Ich meinte natuerlich den einstimmigen Gemeinderatsbeschluss!

christine sturm
25.01.2010 17:49
Die Sängerknaben sollten einfach im Flakturm singen...da hört man wenigstens nix raus.

Zartberg
12.02.2010 18:26

beziehungsweise die sängerknaben sollen im flakturm ihre musik abspielen und lippenbewegungen dazu üben

cannery row
24.01.2010 19:48
interessant war gestern beim bürgeranwalt..

die leiterin des denkmalamtes vehement auf der seite der bauwerber zu sehen. und das im wissen um die pläne, welchen den bau der mauer der halle in handbreitabstand zum historischen gemäuer vorsieht... normalerweise ist so etwas UNDENKBAR und würde niemals genehmigt. das ist nur eine dieser unglaublichkeiten im zusammenhang mir diesem durchwink-projekt.
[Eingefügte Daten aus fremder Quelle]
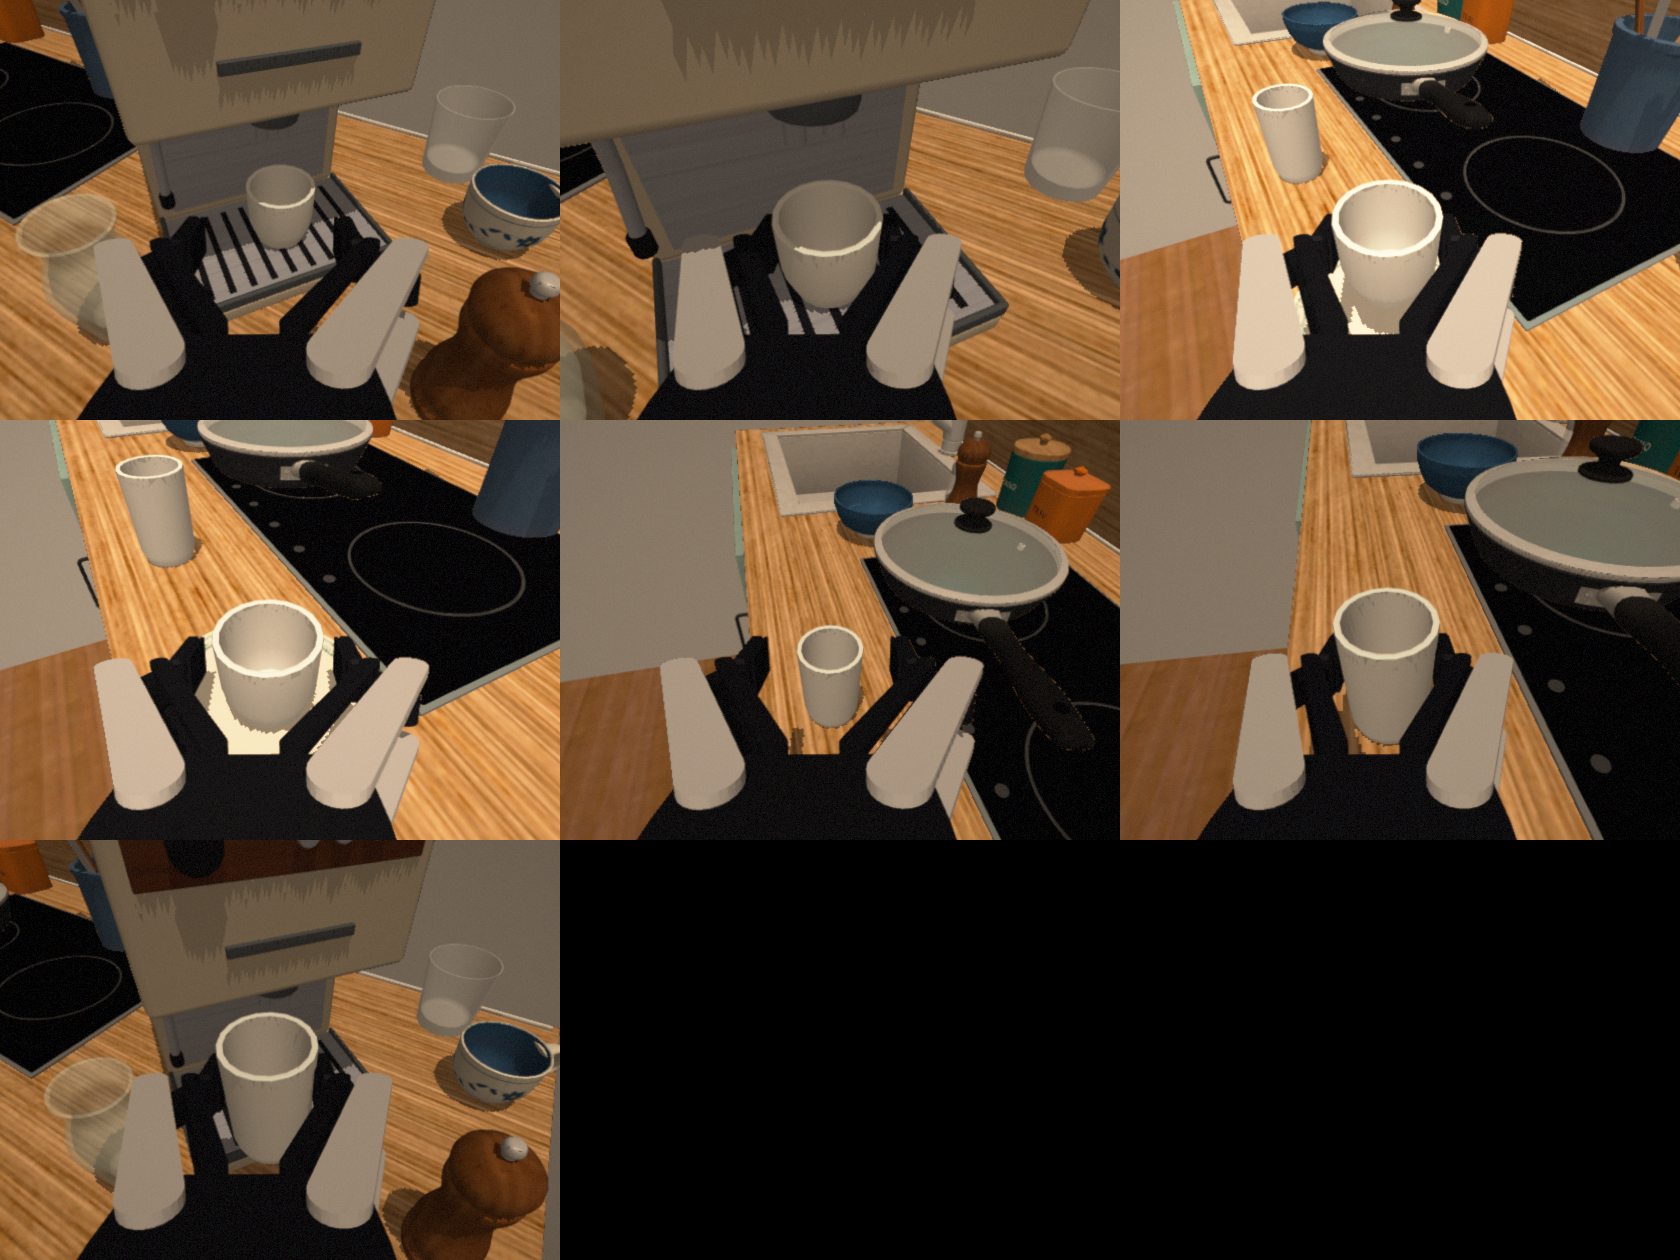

it's a strange and beautiful world
24.01.2010 20:06
wie könnte sie dagegen sein?

sie hats ja genehmigt...
abgesehen davon: die filmarchiv-geschichte ist ja gut als vergleich: die wollten mal ein briefkasterl (!) an die augartenmauer anbringen lassen. wurde vom denkmalamt nicht genehmigt. weil der augarten denkmalgeschützt ist. :-)

cannery row
25.01.2010 13:41
die begründung..

gegen das brieflastl hätte ich gerne gesehen.. sowas hätte man in der sendung bringen sollen.

Gilgamesh
24.01.2010 12:44

Wann stellt man das Bauvorhaben für Eltern, die sich nur über ihre Kinder definieren können und diese in ein Sängerknabeninternat schicken, ein??

Keiner will den Dreck, ausser die Sängerknaben.
Wenn die keinen Plazu haben, über der Donau gibt es noch genug Baufläche, man muss keinen Park zerstören, weil man sonst kein Ego hat....

baumfreund
26.01.2010 11:28
so wie ich das sehe, werden die sängerknaben nur vorgeschoben

um dort eine "eventhalle" zu bauen, in der dann auch ein bisschen die sängerknaben üben und auftreten sollen. aber was soll denn dort noch so alles stattfinden?? da die sängerknaben in wien so etwas wie eine heilige kuh sind, werden sie einfach für dieses projekt geschickt missbraucht. (als übungssaal allein könnte man sicher in dem areal eine andere stelle finden, in der manufaktur zb)

joko_pat
22.01.2010 23:43

Cool wusste gar nicht das die Tilda Swinton im 2. wohnt.

it's a strange and beautiful world
24.01.2010 11:19
NOCH nicht

aber wie holender so treffend erwähnt: "wir sind doch ALLE irgendwie anrainer!"

it's a strange and beautiful world
24.01.2010 11:18

NOCH nicht

Proconsul
24.01.2010 18:38

Aber ich hab sie da schon mal beim Billa gesehen?